Инструктор отдела кадров горкома ВКП(б) Николай Рибковский в марте 1942 года был отправлен отдохнуть в партийный санаторий, где описывал в дневнике свой быт:
Вот уже три дня как я в стационаре горкома партии. По-моему, это просто-напросто семидневный дом отдыха и помещается он в одном из павильонов ныне закрытого дома отдыха партийного актива Ленинградской организации в Мельничном ручье. Обстановка и весь порядок в стационаре очень напоминает закрытый санаторий в городе Пушкине… С мороза, несколько усталый, вваливаешься в дом с тёплыми уютными комнатами, блаженно вытягиваешь ноги… Каждый день мясное — баранина, ветчина, кура, гусь, индюшка, колбаса; рыбное — лещ, салака, корюшка, и жареная, и отварная, и заливная. Икра, балык, сыр, пирожки, какао, кофе, чай, 300 граммов белого и столько же чёрного хлеба на день… и ко всему этому по 50 граммов виноградного вина, хорошего портвейна к обеду и ужину. Питание заказываешь накануне по своему вкусу.

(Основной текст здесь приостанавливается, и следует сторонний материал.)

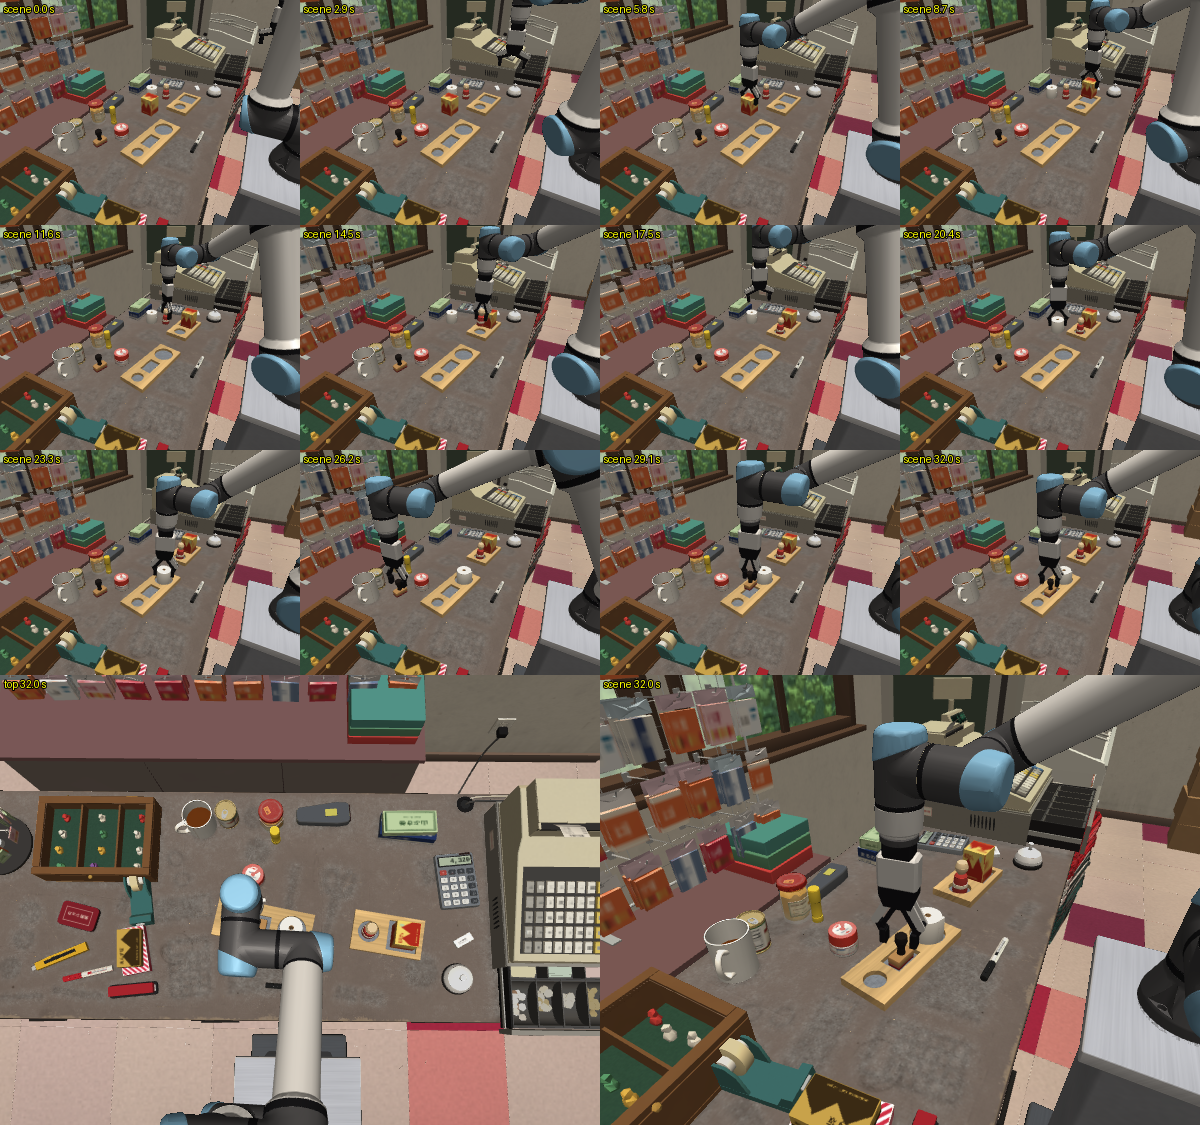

Отчего же режиссер так ошибся в выборе объекта? Не осмелился? – ведь если он хотел провести параллель между тогдашней и нынешней элитой, то добился бы убойных результатов. Ополчился против сегодняшней прикормленной интеллигенции, вроде отдаленного потомка величайшего российского прозаика или полного тезки замечательного философа конца XIX века?
Кто его знает!
Итак:
- курица, которую Маргарита все-таки ощипала и поставила в духовку, сгорела;
- актеры сыграли – кто кое-как (старшее поколение, которое все же выехало на опыте и профессионализме), кто – хуже некуда;
- зато в финале Алена Бабенко улыбнулась и подмигнула. Вероятно, режиссер вспомнил улыбку Кабирии;
- а вот запрещать картину – глупость несусветная. В прокате ее ожидал бы провал. Зато теперь квасные патриоты будут улюлюкать орать: «Распни его, распни!», а либералы поднимут на щит Алексея Красовского, как очередного художника, ставшего жертвой «кровавого режима».